La historia familiar e individual de Mirella Frangella encaja en esa historia general. Sus abuelos, Enrique Frangella y María Margarita Barrera, fundaron en 1923 en Montevideo el primer estudio profesional de fotografía a color de toda Sudamérica.
Su madre, Hella Frangella, también fotógrafa, llegó de Alemania en 1964 y desarrolló aquí una exitosa carrera especializada en fotografía infantil.
En 1985, cuando Mirella era apena una niña, su madre alemana y su padre uruguayo se mudaron con ella a la ciudad germana de Diepholz, donde abrieron un estudio fotográfico al que bautizaron “Montevideo”.
Mirella siguió la tradición profesional de su familia y se convirtió en fotógrafa, aunque aclara que su rumbo es diferente al de sus antecesores. En los últimos años viajó a menudo a su país natal y recorrió un mundo que no había conocido en su infancia montevideana: el del Uruguay profundo y la tradición gauchesca. De esa serie de recorridas surgió el libro Raíces vivas: retratos de amistad en tierra gaucha, un completo fotorreportaje acompañado de testimonios de las personas que Mirella conoció en sus cuatro periplos. Fue publicado este año por Editorial Planeta, con textos en español e inglés.
“Vine allá por 2015 y por otros asuntos, pero tenía la curiosidad de conocer el campo, y también ‘lo del gaucho’”, cuenta en entrevista con LatidoBeat. “Conocía historias, pero quería saber más sobre el gaucho y esa cultura. Entonces fui al campo, conocí a varias personas y me impresionó la filosofía que tienen”, expresa en un español perfecto, aunque con marcado acento teutón.
En esa primera visita, la artista contó a algunos conocidos su idea y recibió un consejo: tenía que ir a la Patria Gaucha, la fiesta criolla anual que se celebra en el departamento de Tacuarembó.
“Fui a la Patria Gaucha porque la abuela de un amigo me lo dijo. Ahí me encontré con un personaje conocido como ‘El Caraguatá’ [Gilberto Remigio Duarte], y que aparece en el libro. Le tomé una foto y me empezó a hablar”, refiere. Ese encuentro fue decisivo para decidirse al proyecto que abordaría recién en 2017, en una nueva visita a Uruguay.
“Volví y fui otra vez a la Patria Gaucha, era de noche y llovía. Busqué de nuevo al Caraguatá, que es alguien a quien todos allí conocen, hasta que lo vi lejos, en una zona apartada, con un poncho impermeable amarillo. Me acerqué y me reconoció de inmediato. ‘Muchacha, tenés ojos de águila’, me dijo”, recuerda sonriente.
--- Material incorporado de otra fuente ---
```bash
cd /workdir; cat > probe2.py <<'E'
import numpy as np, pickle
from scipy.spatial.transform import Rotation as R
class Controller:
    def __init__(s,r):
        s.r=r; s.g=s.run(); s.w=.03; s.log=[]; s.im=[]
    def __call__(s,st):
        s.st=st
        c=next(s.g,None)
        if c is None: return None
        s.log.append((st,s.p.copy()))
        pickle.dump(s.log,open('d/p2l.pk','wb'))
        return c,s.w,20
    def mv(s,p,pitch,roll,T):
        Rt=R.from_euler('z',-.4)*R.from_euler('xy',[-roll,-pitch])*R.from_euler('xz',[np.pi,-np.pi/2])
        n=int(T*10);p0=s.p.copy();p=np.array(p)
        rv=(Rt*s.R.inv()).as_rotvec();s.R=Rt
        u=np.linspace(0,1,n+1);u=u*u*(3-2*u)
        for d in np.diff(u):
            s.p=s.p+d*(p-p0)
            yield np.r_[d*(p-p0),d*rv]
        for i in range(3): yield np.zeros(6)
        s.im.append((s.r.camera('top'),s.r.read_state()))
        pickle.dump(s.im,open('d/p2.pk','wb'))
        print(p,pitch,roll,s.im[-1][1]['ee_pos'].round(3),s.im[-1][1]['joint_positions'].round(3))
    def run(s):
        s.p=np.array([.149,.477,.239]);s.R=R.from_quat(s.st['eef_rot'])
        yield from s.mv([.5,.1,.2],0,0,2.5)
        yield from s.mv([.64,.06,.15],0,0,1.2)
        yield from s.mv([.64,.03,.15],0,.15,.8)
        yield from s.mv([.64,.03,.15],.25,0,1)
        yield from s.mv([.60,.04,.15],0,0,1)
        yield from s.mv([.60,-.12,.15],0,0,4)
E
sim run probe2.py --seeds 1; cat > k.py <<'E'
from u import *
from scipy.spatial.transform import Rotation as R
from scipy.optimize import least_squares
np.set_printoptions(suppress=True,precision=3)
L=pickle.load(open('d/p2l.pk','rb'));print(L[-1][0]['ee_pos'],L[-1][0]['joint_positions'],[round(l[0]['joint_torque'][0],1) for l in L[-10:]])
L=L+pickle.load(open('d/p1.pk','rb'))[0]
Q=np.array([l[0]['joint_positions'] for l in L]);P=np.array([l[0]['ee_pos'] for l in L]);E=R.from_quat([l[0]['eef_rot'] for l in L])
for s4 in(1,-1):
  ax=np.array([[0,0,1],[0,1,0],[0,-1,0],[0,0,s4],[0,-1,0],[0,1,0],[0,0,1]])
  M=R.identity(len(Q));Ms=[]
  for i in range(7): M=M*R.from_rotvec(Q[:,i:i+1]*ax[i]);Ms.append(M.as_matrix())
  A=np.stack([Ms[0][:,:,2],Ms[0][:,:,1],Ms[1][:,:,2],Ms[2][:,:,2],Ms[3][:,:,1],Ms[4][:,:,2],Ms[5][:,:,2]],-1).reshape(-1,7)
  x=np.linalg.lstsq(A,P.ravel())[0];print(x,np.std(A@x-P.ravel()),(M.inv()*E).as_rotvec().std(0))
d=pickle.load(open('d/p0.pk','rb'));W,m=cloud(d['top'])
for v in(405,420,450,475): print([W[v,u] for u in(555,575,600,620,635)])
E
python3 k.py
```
“En el campo las personas son más presentes, en la ciudad yo a veces no logro conocer a alguien entre tantas caras, y ellos [las personas de campo], aunque te vieron solo un momentito, años después te reconocen y de todo se acuerdan”, considera.
“Cuando ellos hablan contigo hay como una firmeza, algo enraizado. Les gusta contras historias de su vida, de los tiempos de antes, o de la naturaleza, sus filosofías y creencias. Entonces pensé en hacer un reportaje fotográfico y conocer también más mi país natal”, narra.
¿Existe el gaucho?
Quienes —como este cronista— cursaron la educación primaria en tiempos de dictadura, aprendieron que el gaucho era una suerte de cuadro militar del artiguismo. Un héroe, pero uno muerto. “Ya no existen más los gauchos, los que viven ahora en el campo son paisanos”, repetían con acierto las maestras.
Del mismo modo, en su poema “El gaucho”, Jorge Luis Borges canta la elegía de ese extinto personaje de la epopeya rioplatense. “Hoy es polvo de tiempo y de planeta. / Nombres no quedan, pero el nombre dura. / Fue tantos otros y hoy es una quieta / Pieza que mueve la literatura”, escribió el argentino.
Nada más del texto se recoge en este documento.